Skyfire, Ratchet, and Wheeljack glance at each other and shrug. "Hound trusts her," the jet says.

"I don't."

"Don't you trust Hound?"

"Wheeljack, I don't trust anybody on this planet."


When Prime returns, he's only got Jazz and Hound in tow, and while all of them look uneasy, Hound looks particularly distressed.

"I'll tell you about it later," he murmurs quietly as he finds a place against the edge of the workstation she's nearest.

The STEM bots explain their findings to the brass, and Prime accepts the grim news with dignified unease.

"Skyfire, you worked with many scientists who later became Decepticons when the war started. I'd like you to pay a visit to me later so that we may discuss possible candidates for masterminds behind this. A profile might help us."

"Of course, sir."

"Red Alert, I want a report detailing crisis predictions and courses of action should we suffer a virological attack. Run diagnostics on your entire system. If a camera is out, repair it. If wiring is exposed anywhere, cover it. If a bolt is missing, anywhere, replace it. Clean up the databases as well, and send out a notice to everyone to keep their chatter to a minimum. I want the Ark and all Autobot communication airtight in 24 hours."

"Yes, sir!"

"Jazz, have Rewind see if he can't figure out where that canister came from. Who made it, and who bought it."

"On it, sir."

"Perceptor, can you get a half-life on that strain?"
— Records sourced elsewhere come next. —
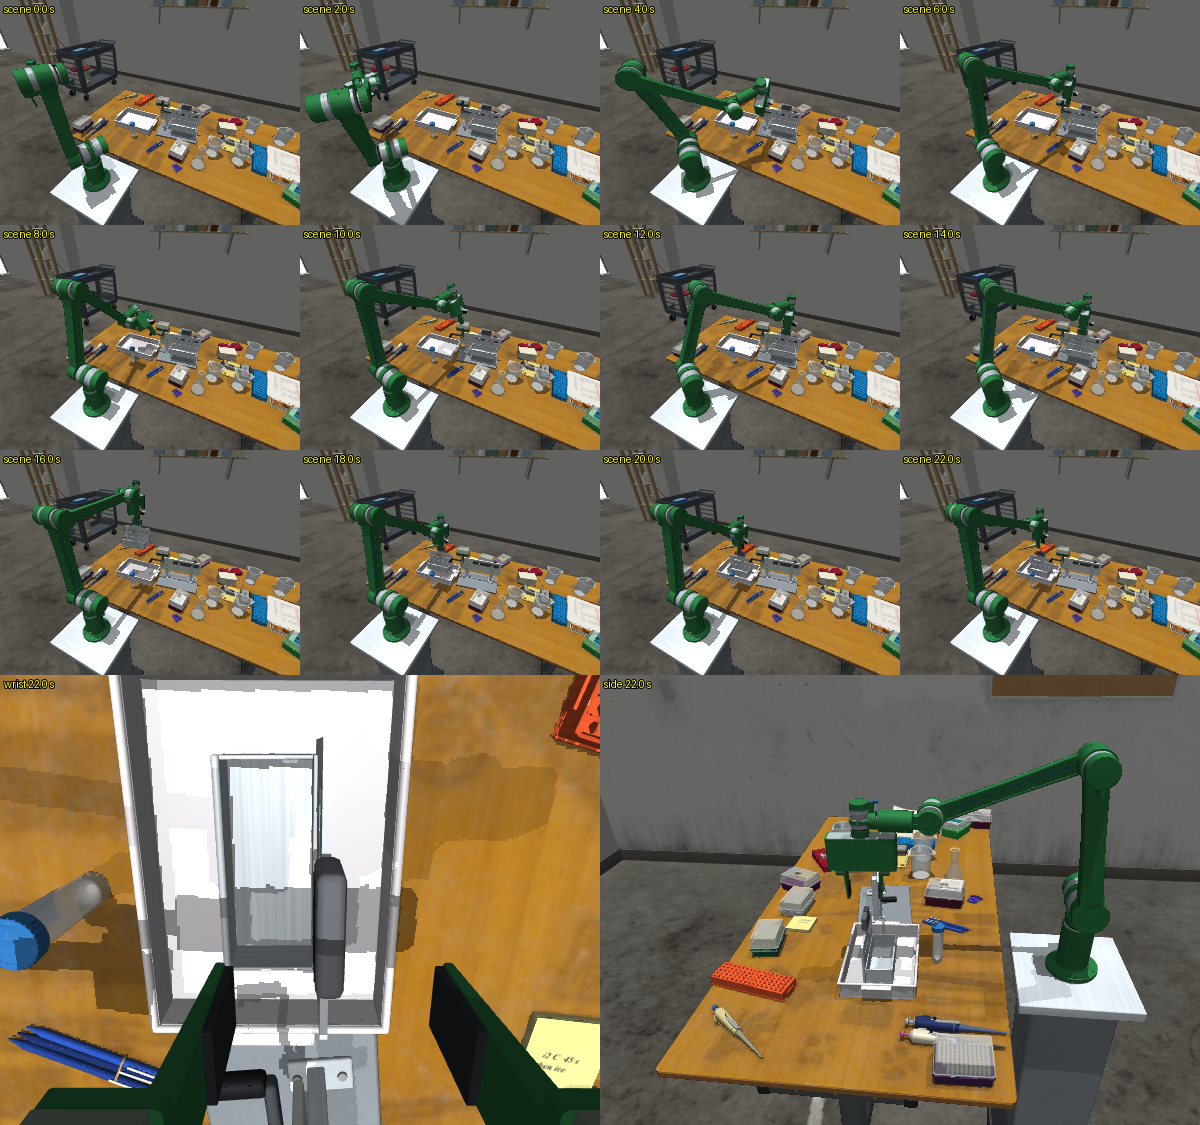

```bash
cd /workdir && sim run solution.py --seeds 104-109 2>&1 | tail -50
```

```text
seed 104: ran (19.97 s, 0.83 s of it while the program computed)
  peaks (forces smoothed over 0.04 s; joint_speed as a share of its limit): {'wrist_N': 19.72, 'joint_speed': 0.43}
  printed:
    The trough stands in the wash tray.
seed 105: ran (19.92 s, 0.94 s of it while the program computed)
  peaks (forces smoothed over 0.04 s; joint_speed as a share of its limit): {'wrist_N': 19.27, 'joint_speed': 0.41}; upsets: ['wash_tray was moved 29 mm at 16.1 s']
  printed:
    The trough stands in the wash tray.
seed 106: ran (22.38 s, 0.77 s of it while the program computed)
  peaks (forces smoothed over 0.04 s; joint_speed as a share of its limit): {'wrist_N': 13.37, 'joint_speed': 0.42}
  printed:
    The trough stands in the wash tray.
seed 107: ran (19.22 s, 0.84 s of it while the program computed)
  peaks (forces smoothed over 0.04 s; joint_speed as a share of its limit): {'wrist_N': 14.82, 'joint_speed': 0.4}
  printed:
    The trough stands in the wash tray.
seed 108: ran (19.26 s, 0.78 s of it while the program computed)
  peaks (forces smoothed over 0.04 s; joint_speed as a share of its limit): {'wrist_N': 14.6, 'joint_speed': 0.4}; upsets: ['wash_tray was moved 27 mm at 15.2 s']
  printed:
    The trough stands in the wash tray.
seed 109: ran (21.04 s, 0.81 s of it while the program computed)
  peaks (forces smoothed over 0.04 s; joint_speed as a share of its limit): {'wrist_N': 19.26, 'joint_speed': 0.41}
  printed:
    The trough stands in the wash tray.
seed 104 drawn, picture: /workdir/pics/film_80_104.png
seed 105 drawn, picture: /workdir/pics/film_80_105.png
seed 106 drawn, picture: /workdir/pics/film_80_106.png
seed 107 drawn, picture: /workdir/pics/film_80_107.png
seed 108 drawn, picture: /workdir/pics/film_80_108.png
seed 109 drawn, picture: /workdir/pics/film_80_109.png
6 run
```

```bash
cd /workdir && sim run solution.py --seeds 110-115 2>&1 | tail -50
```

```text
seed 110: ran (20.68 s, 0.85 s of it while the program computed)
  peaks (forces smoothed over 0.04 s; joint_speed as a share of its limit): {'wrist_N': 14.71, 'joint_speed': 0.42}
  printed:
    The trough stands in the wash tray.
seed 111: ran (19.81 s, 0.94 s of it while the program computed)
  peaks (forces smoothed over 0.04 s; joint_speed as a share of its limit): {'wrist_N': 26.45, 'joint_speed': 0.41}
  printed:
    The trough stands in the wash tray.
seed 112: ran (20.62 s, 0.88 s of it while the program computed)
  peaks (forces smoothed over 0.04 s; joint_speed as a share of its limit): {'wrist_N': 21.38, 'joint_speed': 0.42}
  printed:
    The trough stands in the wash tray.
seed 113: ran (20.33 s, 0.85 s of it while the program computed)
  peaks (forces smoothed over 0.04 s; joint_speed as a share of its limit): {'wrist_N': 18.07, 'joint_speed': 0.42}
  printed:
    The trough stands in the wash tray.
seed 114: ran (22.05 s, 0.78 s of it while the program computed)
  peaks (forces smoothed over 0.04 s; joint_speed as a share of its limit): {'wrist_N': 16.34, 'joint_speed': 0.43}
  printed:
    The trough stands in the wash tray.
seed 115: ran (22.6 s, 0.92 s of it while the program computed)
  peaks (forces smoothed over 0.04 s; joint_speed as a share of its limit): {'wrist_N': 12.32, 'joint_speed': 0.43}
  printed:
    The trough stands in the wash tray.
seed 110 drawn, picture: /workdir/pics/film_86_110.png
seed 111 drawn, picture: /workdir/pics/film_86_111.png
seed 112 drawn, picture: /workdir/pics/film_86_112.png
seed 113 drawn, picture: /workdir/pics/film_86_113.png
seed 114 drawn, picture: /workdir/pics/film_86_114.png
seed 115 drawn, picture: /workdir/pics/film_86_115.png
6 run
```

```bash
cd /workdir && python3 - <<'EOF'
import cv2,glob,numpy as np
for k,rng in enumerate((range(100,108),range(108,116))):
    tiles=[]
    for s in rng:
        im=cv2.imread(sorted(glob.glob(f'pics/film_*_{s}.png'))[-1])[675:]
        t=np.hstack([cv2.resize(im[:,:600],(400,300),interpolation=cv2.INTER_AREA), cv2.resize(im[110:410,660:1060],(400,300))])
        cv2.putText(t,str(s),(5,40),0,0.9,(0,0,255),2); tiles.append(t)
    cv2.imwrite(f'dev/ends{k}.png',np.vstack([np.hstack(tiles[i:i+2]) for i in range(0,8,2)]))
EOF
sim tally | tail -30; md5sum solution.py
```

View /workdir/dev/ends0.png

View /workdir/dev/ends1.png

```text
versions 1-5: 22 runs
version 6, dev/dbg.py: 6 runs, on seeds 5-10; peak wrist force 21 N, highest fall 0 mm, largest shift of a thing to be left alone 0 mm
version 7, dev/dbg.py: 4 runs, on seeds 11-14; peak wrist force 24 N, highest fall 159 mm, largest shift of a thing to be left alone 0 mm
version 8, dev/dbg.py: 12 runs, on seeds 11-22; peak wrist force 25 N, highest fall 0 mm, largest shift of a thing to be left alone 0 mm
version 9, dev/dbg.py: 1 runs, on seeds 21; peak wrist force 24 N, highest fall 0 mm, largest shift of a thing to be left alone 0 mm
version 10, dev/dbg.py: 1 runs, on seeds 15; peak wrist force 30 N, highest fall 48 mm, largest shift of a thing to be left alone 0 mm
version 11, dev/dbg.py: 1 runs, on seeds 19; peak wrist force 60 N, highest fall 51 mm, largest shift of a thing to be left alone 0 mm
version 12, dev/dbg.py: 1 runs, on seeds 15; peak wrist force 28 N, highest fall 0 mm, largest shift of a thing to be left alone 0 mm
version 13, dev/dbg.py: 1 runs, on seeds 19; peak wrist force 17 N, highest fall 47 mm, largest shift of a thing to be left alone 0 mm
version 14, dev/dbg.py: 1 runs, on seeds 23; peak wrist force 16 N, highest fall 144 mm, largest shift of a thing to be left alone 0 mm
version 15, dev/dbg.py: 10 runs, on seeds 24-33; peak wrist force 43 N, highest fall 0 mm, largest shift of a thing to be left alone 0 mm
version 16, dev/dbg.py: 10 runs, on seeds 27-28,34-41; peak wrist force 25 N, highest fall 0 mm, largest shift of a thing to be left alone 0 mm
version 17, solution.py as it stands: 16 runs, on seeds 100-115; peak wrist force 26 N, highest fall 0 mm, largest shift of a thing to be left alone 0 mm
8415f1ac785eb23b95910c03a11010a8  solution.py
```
Red and teal nods. "Undoubtedly, sir."

"Then do that. Its age will be able to tell us if it was made here or if its leftovers from the war."

"Well, wait a minute," Jazz cuts in. "If the container is man-made, we can't rule out the possibility that the contents are too."

Prime rumbles. "You're right. However, judging by our talk earlier, that it not the likeliest situation."

Astrid narrows her eyes at the Jeep, but he doesn't look her way.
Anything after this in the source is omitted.